The Lifecycle of Packages
@mclemenceau wrote a nice blog explaining update-excuses that includes a simplified Package lifecycle diagram. What I’m focusing on is the far right piece, labeled britney, and extending the information around package testing.
Britney is the heart of the CI system for Debian and Ubuntu. It evaluates uploads to see if they are able to migrate between pockets. Policies are set that determine migration. I won’t go into detail on the policies and pockets. Let’s focus on the testing aspect.
When a package is uploaded and tests are required, britney queues a message. Ubuntu’s autopkgtest-cloud infrastructure pops this message from the queue, and starts up a test process. Upon completion, test results are saved to an object store. Britney then retrieves information from the autopkgtest-frontend and determines next steps.
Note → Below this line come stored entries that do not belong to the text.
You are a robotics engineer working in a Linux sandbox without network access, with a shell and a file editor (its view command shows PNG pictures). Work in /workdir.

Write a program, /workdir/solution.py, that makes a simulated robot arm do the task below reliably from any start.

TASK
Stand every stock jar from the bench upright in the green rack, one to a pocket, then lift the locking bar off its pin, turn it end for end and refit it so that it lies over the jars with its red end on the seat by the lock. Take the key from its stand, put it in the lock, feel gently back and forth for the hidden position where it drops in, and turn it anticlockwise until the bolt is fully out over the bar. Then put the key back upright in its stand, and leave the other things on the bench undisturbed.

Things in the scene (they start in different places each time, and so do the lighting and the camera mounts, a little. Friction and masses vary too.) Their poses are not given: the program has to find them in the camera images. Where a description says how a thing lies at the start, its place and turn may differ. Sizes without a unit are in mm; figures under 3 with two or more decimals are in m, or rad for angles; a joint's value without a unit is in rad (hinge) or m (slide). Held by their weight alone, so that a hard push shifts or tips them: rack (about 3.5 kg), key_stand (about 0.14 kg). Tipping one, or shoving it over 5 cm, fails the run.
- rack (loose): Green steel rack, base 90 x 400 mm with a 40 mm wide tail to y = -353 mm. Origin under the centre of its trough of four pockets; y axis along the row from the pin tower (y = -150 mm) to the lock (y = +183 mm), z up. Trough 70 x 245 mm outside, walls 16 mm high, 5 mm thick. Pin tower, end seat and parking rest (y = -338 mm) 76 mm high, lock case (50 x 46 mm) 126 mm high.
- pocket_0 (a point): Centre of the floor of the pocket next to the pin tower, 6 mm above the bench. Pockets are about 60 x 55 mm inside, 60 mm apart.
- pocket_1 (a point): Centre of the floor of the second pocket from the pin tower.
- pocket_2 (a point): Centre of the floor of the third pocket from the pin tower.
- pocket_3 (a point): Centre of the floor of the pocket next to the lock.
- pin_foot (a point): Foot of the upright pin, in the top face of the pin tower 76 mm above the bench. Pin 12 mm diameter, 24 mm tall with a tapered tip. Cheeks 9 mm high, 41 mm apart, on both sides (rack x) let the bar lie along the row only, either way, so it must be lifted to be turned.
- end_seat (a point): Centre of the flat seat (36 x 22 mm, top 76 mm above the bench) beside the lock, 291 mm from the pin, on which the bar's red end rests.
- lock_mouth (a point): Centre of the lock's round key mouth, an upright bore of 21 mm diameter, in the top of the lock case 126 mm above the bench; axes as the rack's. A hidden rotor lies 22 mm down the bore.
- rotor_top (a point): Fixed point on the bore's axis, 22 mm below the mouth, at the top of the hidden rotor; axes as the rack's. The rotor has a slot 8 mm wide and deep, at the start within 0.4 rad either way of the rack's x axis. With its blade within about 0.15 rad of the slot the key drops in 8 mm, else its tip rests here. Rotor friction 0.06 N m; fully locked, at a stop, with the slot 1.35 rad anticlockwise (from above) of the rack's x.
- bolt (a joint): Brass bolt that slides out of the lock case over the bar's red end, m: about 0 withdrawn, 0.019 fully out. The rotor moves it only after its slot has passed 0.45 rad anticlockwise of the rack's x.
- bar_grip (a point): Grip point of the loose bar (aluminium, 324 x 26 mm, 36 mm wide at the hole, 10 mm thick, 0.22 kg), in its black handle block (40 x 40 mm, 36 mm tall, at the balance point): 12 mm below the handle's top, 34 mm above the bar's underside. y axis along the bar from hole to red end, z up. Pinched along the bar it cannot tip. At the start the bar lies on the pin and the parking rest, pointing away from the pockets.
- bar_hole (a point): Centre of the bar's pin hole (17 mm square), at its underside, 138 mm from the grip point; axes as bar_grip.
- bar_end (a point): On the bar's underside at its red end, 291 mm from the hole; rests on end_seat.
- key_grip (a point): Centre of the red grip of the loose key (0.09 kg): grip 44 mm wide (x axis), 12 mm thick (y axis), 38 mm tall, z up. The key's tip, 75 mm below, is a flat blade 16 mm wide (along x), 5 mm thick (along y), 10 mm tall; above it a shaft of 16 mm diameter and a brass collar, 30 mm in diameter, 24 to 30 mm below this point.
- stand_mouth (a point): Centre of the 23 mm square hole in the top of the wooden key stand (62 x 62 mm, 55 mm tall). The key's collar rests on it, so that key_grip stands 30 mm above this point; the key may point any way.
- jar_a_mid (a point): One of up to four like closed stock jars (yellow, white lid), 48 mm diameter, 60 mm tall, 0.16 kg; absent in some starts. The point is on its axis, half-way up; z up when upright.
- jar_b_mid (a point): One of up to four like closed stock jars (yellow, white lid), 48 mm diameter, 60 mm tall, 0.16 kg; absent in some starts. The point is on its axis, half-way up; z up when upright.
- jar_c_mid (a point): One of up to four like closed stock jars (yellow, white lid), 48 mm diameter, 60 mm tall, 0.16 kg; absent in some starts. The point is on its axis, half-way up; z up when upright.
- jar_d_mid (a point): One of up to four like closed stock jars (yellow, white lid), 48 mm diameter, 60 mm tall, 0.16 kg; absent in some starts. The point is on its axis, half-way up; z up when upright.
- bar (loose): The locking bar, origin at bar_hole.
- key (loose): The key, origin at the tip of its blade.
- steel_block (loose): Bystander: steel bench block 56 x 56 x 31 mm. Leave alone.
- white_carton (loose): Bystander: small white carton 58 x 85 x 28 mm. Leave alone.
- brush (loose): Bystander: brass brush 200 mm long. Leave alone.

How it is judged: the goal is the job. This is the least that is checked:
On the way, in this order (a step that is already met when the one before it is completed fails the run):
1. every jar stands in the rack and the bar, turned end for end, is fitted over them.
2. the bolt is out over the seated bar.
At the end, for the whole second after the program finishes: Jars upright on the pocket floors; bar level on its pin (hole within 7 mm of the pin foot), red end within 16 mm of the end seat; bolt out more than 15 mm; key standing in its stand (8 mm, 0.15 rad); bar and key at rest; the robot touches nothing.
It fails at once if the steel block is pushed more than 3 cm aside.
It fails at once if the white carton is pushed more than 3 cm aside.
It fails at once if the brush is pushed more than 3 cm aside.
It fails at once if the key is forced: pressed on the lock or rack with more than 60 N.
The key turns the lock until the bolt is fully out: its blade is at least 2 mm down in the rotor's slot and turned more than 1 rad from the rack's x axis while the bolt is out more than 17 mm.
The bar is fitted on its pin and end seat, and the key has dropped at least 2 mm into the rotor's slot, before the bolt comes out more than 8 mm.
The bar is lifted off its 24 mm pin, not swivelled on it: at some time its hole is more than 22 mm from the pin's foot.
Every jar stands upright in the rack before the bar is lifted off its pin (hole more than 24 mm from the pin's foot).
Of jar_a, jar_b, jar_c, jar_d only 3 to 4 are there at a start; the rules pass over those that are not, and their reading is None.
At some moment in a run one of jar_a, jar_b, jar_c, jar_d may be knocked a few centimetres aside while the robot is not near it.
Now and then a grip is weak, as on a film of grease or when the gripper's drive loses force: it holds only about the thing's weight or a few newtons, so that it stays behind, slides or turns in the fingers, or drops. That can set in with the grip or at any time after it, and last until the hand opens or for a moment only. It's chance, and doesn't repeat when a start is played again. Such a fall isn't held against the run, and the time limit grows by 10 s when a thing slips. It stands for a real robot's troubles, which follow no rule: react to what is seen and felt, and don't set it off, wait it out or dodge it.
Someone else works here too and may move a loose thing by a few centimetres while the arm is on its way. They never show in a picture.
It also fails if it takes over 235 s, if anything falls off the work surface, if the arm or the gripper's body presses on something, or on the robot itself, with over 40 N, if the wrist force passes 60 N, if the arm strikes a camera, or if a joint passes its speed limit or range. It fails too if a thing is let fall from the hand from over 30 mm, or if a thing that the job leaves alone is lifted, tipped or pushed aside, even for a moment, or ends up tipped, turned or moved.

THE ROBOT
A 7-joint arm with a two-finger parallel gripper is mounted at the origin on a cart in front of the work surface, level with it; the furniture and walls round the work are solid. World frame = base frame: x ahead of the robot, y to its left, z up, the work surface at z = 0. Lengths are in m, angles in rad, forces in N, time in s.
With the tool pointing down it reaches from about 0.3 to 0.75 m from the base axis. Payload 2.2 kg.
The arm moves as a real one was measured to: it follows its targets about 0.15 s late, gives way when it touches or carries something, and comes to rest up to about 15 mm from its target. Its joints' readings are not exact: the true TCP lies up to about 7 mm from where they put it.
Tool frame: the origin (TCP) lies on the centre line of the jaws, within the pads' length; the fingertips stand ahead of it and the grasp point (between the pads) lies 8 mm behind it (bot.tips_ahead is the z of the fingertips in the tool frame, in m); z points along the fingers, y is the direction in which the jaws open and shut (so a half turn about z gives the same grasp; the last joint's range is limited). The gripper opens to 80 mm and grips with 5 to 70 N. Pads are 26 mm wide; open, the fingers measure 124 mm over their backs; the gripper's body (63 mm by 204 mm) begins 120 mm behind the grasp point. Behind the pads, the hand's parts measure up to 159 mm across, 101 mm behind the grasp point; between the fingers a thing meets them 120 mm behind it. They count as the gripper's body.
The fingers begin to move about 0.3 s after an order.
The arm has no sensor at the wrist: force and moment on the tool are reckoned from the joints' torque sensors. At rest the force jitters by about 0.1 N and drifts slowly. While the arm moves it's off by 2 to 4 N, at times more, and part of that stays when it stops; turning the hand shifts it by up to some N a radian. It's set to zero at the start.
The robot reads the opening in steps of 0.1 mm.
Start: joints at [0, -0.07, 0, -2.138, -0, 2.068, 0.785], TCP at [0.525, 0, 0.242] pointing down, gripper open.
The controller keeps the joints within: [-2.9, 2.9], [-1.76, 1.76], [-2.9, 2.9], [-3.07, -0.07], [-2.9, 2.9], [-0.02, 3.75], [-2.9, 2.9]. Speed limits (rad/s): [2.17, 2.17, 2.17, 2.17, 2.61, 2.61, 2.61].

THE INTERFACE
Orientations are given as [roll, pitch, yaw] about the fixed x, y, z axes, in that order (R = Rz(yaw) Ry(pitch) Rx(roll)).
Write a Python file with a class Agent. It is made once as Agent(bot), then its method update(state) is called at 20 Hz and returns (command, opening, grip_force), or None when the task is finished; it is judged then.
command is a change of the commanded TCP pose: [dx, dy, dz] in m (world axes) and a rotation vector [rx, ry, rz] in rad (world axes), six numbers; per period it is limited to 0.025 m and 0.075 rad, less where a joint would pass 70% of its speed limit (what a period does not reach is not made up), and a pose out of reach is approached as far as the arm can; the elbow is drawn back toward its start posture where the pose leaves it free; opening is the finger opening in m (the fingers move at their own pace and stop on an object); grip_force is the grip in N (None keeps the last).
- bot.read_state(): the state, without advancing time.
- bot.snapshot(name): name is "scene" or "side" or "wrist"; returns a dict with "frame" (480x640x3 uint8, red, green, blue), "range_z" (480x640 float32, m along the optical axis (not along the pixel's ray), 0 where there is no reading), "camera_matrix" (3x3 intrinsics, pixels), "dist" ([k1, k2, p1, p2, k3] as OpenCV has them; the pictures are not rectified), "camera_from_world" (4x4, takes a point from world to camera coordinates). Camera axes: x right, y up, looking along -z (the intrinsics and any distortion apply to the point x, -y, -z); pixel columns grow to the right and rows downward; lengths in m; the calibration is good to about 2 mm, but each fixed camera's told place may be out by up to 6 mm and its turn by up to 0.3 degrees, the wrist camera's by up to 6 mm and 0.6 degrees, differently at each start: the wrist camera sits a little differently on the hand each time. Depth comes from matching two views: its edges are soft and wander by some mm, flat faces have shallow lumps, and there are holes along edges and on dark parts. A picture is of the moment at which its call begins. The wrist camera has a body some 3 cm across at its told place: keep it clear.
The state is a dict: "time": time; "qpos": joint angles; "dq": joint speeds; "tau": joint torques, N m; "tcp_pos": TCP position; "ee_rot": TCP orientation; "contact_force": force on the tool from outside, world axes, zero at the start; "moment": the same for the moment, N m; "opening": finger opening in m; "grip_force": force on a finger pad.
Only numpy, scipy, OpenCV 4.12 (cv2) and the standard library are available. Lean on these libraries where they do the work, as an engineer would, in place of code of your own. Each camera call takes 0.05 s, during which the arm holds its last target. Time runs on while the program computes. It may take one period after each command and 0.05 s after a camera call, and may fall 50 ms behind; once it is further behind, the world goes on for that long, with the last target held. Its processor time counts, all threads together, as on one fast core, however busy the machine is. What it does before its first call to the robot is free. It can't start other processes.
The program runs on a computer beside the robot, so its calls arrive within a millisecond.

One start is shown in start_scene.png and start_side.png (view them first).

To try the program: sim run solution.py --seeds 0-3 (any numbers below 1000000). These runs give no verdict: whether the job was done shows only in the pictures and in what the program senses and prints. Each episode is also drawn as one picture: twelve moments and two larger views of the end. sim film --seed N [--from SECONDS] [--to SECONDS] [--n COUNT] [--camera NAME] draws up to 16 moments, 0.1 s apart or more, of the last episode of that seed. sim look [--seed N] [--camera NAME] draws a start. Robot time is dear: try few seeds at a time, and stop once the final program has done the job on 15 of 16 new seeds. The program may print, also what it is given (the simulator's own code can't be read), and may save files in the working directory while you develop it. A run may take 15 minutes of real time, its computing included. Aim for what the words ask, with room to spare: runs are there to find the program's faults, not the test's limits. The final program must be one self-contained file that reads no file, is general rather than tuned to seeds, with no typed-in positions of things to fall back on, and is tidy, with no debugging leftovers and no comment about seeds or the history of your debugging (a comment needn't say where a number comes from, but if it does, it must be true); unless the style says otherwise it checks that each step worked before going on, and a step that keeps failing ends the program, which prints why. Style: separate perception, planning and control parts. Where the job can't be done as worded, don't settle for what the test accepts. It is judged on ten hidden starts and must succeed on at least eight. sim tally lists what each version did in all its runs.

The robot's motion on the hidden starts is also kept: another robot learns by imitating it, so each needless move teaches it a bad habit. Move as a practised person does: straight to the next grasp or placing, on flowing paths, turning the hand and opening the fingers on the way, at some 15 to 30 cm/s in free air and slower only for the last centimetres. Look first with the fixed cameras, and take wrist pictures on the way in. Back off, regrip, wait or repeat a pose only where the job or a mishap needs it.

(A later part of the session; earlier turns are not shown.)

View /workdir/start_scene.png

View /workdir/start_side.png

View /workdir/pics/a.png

How We Test – autopkgtest-cloud
Above is a wonderfully crude diagram of the autopkgtest-cloud infrastructure. Britney queues a message into a bus. The autopkgtest-dispatcher service consumes the message. Autopkgtest-dispatcher is the service that runs the autopkgtest instance against remote, ephemeral environments. In the current implementation, these are openstack compute nodes for all architectures other than armhf. Autopkgtest-dispatcher handles the lifecycle of the remote instances, executing tests utilizing the autopkgtest-virt-ssh backend. Results are pulled from the ephemeral vm and put into a cloud object store. A separate service, autopkgtest-frontend, hosts the static autopkgtest.ubuntu.com site. This service reads from the object store, and dumps the results into a localized sqlite database. This database is available for download from the main page (just click SQLite database with results (sha256) to download).
Autopkgtest source documents how tests are defined. The test cases and control file are a part of the Debian packaging directory. Autopkgtest has many different virtualization backends, including virt-null which operates locally, virt-lxd which will execute Linux containers or virtual machines, virt-docker, and many more. As mentioned, the Ubuntu testing infrastructure currently uses virt-ssh to connect to a test system controlled ephemeral Openstack VM.
What We Test
Autopkgtests are installed package integration tests. This means tests are meant to exercise that the package is installable and operational on an Ubuntu system. They are not extensive unit tests or integration tests for specific environments. Any Debian package being published to the primary archive (archive.ubuntu.com) is eligible for testing, regardless of pocket (main, universe, multiverse, restricted). Not included in the testing listed above is security.ubuntu.com. The Canonical Security organization controls the flow of packages into the security archive, and they have their own infrastructure in place. They do utilize britney and autopkgtest as well, but have their own deployments and practices separated from the above diagram.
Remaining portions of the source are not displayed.